Noch einen Tag vor der Entscheidung der Arbeitgeber gegen die Aufnahme von bundesweiten Tarifverhandlungen hatten ver.di und Fridays for Future in 29 Städten mit Kundgebungen und Aktionen ein Umdenken der Verantwortlichen in Poli-tik und Unternehmen gefordert, um mit verbesserten Arbeitsbedingungen eine Grundlage für das Gelingen der Verkehrswende zu schaffen.

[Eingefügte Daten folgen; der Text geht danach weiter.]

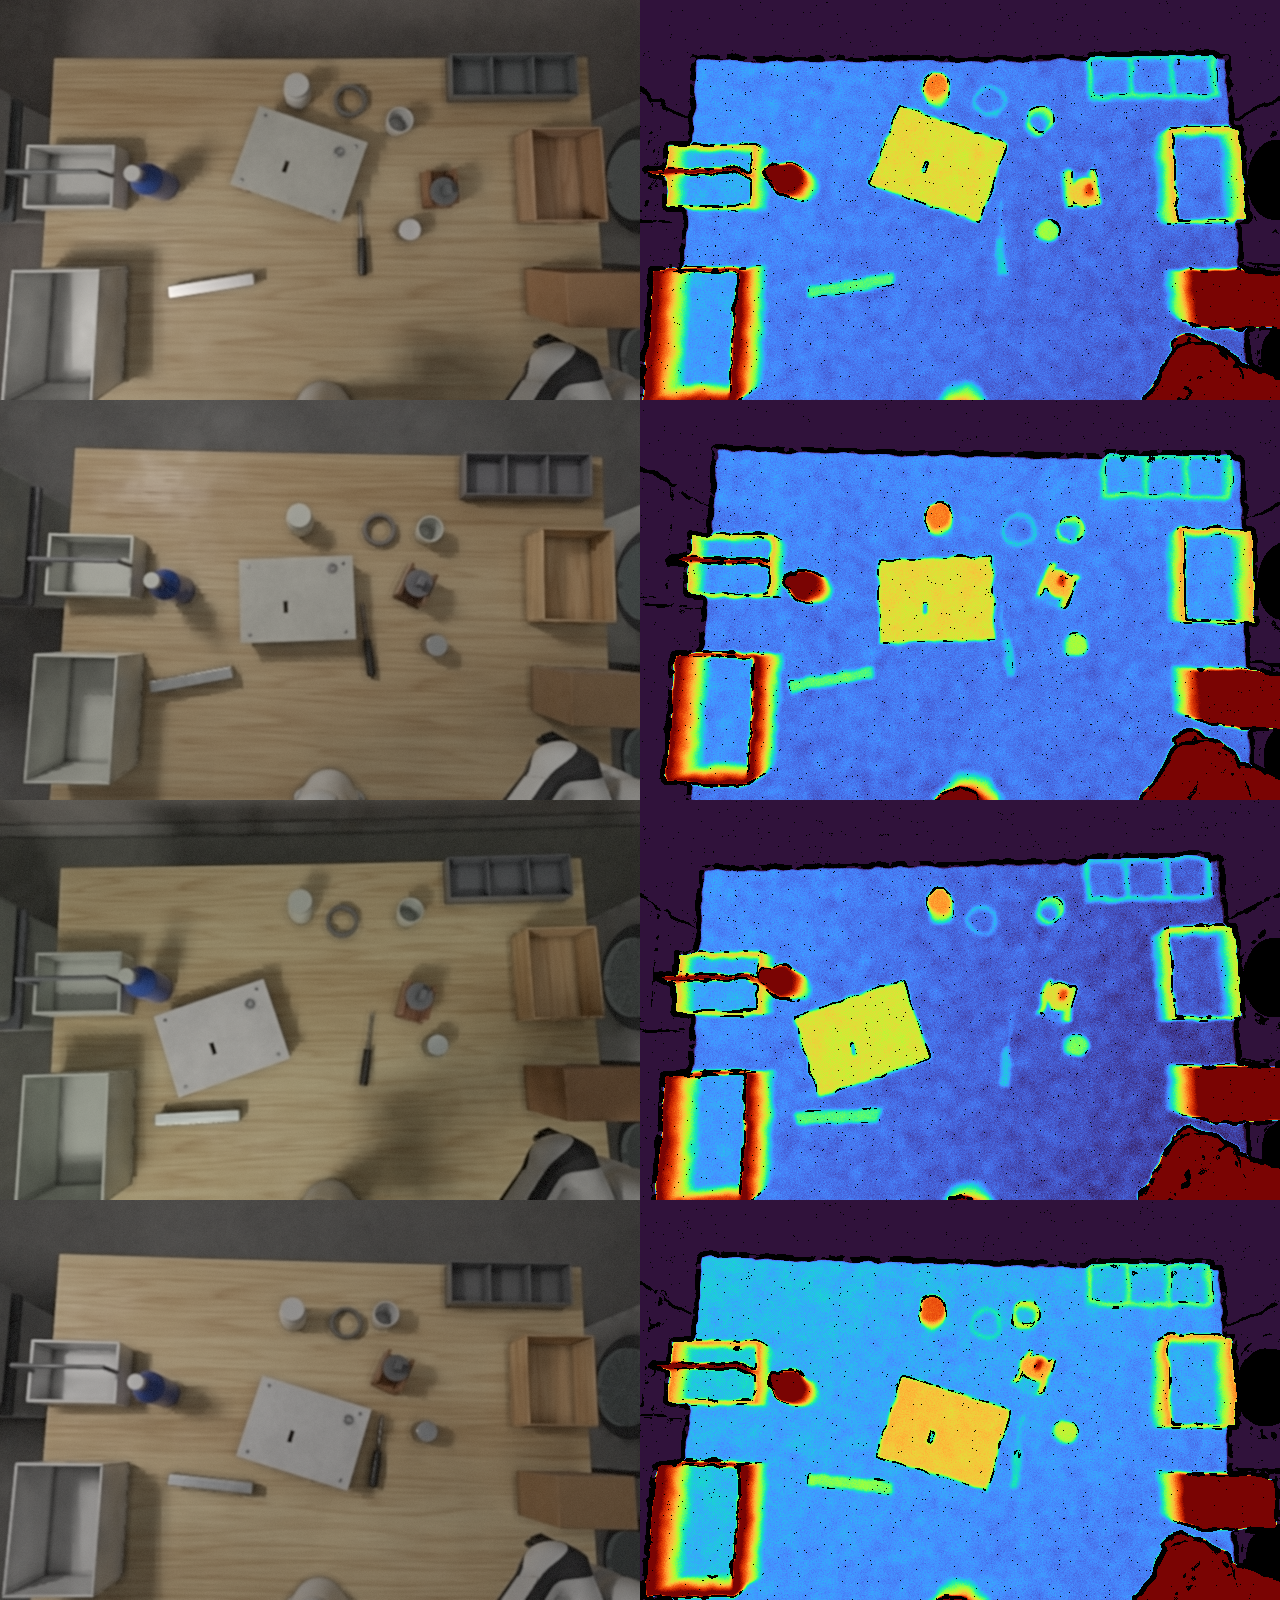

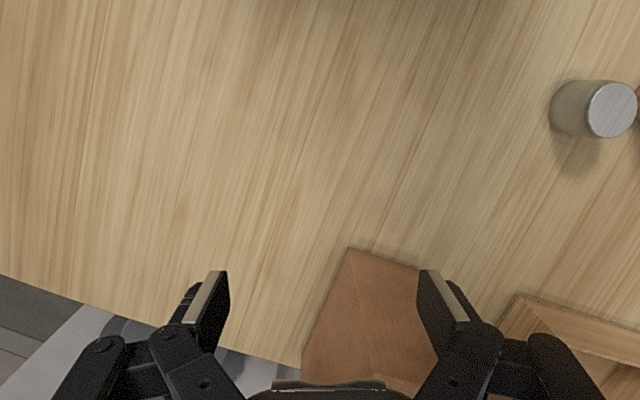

Im Tarifkonflikt mit bundesweit 130 ÖPNV-Unternehmen will ver.di bundesweit einheitliche Regelungen in Fragen wie Nachwuchsförderung sowie den Ausgleich von Überstunden und Zulagen für Schichtdienste erreichen. Seit März fordert die Gewerkschaft hierzu die Verhandlung eines bundesweiten Rahmentarifvertrages. Nach langer interner Diskussion hat sich die VKA nun gegen Verhandlungen ausgesprochen. ver.di fordert für die 87.000 Beschäftigten Entlastung und angemessenen Ausgleich für unvermeidbare Belastungen. Darüber hinaus soll die Ungleichbehandlung in den Bundesländern beendet und zentrale Regelungen wie Urlaubstage oder Sonderzahlungen künftig bundesweit vereinheitlicht werden. Mit einer Forderung für Auszubildende sollen Anreize zum Einstieg in den Beruf und zur Nachwuchsförderung geschaffen werden. Darüber hinaus werden in den einzelnen Bundesländern weitere Forderungen aufgestellt. Diese werden separat mit den regionalen Kommunalen Arbeitgeberverbänden (KAV) in den Bundesländern verhandelt.

ver.di hatte alle Tarifverträge TV Nahverkehr (TV-N) mit den kommunalen Arbeitgeberverbänden (KAV) und weitere Firmentarifverträge zum 30. Juni 2020 gekündigt. Bereits am 27. März haben die ver.di-Mitglieder der kommunalen ÖPNV-Betriebe ihre Forderungen für einen bundesweiten Rahmentarifvertrag beschlossen und der Arbeitgeberseite mitgeteilt.

Am kommenden Freitag, dem 25. September 2020, wird ver.di über die geplanten Streikmaßnahmen informieren.